The U.S. maintains about 140,000 troops in Iraq and is now considering changing its strategic course in the country, which the U.S.-led coalition invaded in March 2003.

In other developments:

  • It was three years ago Wednesday that American forces acting on a tip found Iraq's deposed dictator hiding in a small underground dugout in a back yard. "Ladies and gentlemen, we got him," U.S. administrator Paul Bremer told journalists in Baghdad, to loud cheers, the following day. Saddam is presently on trial for war crimes and genocide stemming from a military crackdown on Iraq's Kurdish population. He has already been sentenced to death by a separate tribunal.
  • Saudi Arabia has warned it could decide to provide financial support to Iraqi Sunnis if the U.S. pulls its troops out of Iraq, where sectarian violence between the minority Sunnis and majority Iraqi Shiites has threatened to tear apart the country, The New York Times reported. Saudi Arabia is a majority Sunni country and up to now has promised U.S. officials that it would not intervene to assist Iraq's Sunni insurgency, according to the report, appearing in Wednesday's edition of The Times and citing anonymous American and Arab diplomatic sources.
  • The New York Times also reported Wednesday that Iraq's government has presented the United States with a plan that calls for Iraqi troops to assume primary responsibility for security in the city of Baghdad by March. The official quoted, Mouwafak al-Rubaie, Iraq's national security adviser, was not available for comment Wednesday morning, but U.S. military spokesman Lt. Col. Christopher Garver said American and Iraqi officials have been weighing proposals about the transfer of power over security in Iraq for several months. The White House says President Bush has largely decided on a new approach to the Iraq war, that he will announce next month, but he gave no public hint of his plan Tuesday when he met with the country's Sunni vice president.

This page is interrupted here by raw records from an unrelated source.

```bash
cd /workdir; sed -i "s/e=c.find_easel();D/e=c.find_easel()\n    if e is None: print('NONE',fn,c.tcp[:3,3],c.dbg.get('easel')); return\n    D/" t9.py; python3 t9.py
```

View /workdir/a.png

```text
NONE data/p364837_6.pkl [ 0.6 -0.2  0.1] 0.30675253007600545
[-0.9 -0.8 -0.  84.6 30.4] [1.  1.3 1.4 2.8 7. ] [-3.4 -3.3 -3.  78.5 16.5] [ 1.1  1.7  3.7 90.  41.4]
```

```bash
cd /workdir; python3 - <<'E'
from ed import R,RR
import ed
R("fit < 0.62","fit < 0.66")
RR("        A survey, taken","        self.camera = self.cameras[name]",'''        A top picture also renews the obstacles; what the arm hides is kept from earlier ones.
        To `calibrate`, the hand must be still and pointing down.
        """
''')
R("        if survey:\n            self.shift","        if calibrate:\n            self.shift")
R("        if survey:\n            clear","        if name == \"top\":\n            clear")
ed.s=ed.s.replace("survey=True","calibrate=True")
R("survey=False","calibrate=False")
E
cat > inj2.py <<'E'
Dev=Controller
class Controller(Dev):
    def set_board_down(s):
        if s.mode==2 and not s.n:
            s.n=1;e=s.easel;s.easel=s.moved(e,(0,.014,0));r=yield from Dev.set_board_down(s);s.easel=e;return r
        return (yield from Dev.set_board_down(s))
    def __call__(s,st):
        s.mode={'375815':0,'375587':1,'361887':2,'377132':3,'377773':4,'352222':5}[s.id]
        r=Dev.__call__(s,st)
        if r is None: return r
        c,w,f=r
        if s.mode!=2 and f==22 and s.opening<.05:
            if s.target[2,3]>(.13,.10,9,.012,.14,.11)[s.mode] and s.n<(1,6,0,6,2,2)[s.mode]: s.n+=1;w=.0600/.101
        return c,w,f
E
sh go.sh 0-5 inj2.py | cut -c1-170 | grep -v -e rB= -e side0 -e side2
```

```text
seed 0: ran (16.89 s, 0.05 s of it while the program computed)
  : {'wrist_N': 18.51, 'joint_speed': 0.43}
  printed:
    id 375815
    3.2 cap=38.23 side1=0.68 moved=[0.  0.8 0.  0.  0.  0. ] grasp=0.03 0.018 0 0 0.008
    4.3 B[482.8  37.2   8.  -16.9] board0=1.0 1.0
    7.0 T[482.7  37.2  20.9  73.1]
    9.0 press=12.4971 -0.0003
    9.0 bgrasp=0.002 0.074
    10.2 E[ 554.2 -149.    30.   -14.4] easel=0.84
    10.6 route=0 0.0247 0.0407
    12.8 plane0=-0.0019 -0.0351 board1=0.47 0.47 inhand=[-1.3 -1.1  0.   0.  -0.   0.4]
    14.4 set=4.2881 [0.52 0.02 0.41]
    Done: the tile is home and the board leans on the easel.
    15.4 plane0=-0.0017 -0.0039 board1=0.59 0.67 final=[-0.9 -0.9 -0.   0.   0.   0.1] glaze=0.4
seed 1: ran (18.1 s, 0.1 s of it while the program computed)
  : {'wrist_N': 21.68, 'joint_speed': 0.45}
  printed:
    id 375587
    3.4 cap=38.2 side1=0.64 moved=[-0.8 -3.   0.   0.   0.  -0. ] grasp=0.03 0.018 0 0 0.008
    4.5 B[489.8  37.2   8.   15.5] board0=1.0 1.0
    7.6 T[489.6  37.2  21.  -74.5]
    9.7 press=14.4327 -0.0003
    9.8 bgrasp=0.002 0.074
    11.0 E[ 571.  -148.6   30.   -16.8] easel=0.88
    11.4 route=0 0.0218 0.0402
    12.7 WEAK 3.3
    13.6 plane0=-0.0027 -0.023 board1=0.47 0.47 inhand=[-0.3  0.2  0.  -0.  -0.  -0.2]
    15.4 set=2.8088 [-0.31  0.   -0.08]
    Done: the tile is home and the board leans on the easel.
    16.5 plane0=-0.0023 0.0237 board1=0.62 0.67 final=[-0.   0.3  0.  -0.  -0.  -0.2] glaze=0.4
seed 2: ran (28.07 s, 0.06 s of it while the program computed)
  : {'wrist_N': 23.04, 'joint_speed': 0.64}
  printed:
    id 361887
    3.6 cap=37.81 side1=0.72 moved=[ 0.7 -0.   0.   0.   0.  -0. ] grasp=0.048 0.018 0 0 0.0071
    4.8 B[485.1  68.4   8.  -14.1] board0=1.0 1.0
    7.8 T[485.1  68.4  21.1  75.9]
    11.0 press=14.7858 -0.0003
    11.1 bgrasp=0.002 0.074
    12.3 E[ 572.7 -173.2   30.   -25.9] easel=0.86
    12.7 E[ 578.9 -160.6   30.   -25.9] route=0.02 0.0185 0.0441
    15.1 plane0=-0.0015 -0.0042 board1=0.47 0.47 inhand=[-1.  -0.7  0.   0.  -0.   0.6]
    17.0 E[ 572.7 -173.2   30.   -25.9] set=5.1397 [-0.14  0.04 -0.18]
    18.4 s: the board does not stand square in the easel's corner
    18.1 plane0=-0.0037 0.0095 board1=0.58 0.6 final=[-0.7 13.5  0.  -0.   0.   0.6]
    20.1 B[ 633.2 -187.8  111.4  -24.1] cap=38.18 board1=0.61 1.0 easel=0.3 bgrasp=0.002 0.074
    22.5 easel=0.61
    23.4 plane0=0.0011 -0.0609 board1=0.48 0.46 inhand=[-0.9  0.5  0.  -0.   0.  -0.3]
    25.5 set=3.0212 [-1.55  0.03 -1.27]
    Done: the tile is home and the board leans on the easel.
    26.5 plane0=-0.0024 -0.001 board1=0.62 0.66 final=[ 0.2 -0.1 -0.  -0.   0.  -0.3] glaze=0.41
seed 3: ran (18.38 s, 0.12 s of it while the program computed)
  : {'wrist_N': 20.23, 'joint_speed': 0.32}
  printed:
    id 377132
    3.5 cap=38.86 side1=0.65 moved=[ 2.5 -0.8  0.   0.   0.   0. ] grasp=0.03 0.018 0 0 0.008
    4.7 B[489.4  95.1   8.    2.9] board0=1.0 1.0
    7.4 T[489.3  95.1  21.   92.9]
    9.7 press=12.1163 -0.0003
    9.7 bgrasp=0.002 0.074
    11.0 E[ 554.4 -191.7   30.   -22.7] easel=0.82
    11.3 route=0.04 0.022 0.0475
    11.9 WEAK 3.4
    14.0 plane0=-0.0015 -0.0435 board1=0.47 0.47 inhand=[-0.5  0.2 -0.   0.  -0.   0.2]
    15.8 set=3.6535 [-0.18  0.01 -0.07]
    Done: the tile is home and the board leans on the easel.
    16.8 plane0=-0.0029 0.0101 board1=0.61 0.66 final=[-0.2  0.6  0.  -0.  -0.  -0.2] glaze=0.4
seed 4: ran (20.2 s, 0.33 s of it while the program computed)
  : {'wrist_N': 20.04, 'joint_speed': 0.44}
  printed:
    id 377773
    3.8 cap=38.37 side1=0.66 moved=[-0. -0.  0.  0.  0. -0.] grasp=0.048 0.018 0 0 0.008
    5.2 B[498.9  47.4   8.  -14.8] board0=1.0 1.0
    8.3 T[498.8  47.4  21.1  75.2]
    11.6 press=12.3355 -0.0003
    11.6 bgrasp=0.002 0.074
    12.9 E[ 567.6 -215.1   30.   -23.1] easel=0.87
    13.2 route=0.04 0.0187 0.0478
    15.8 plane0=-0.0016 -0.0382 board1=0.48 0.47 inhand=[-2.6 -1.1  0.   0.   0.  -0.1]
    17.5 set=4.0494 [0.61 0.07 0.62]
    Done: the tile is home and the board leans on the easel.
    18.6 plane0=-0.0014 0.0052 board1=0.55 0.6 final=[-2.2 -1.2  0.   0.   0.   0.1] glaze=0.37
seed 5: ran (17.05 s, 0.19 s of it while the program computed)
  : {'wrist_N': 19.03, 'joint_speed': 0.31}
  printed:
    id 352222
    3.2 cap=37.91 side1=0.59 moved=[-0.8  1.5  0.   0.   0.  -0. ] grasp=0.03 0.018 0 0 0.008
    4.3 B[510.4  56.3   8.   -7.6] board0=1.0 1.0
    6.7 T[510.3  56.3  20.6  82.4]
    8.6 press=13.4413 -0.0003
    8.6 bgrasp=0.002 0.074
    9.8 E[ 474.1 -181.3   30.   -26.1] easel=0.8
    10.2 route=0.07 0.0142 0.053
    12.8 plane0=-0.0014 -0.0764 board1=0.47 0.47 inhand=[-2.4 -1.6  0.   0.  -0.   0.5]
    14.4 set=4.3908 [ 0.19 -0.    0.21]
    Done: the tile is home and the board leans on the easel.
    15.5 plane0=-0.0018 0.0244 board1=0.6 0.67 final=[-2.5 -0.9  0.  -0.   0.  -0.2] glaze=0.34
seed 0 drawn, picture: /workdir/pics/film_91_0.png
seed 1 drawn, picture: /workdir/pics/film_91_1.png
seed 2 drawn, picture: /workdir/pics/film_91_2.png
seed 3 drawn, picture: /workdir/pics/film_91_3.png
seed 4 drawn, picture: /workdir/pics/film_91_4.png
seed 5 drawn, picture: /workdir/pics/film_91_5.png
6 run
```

  • America's outgoing No. 2 commander in Iraq has said that curbing unemployment and improving services would help reduce the violence in the country, warning that military muscle cannot win the war alone. At times during his farewell news conference Tuesday, Lt. Gen. Peter Chiarelli — in charge of day-to-day combat operations throughout Iraq — sounded exacerbated, almost despairing, over what he said were misperceptions that American forces were fighting a conventional war or that they can achieve victory without improvements on other fronts.
  • On Tuesday, a suicide bomber struck a crowd of mostly poor Shiites in Baghdad, killing at least 63 people and wounding more than 200 after luring construction workers onto a pickup truck by offering them jobs as they were eating breakfast. The blast, condemned by both Shiite and Sunni lawmakers, came on a day that saw the U.S. military report the deaths of five more troops. At least 59 other Iraqis were also killed or found dead, including an AP Television News cameraman who was shot while covering clashes in the northern city of Mosul.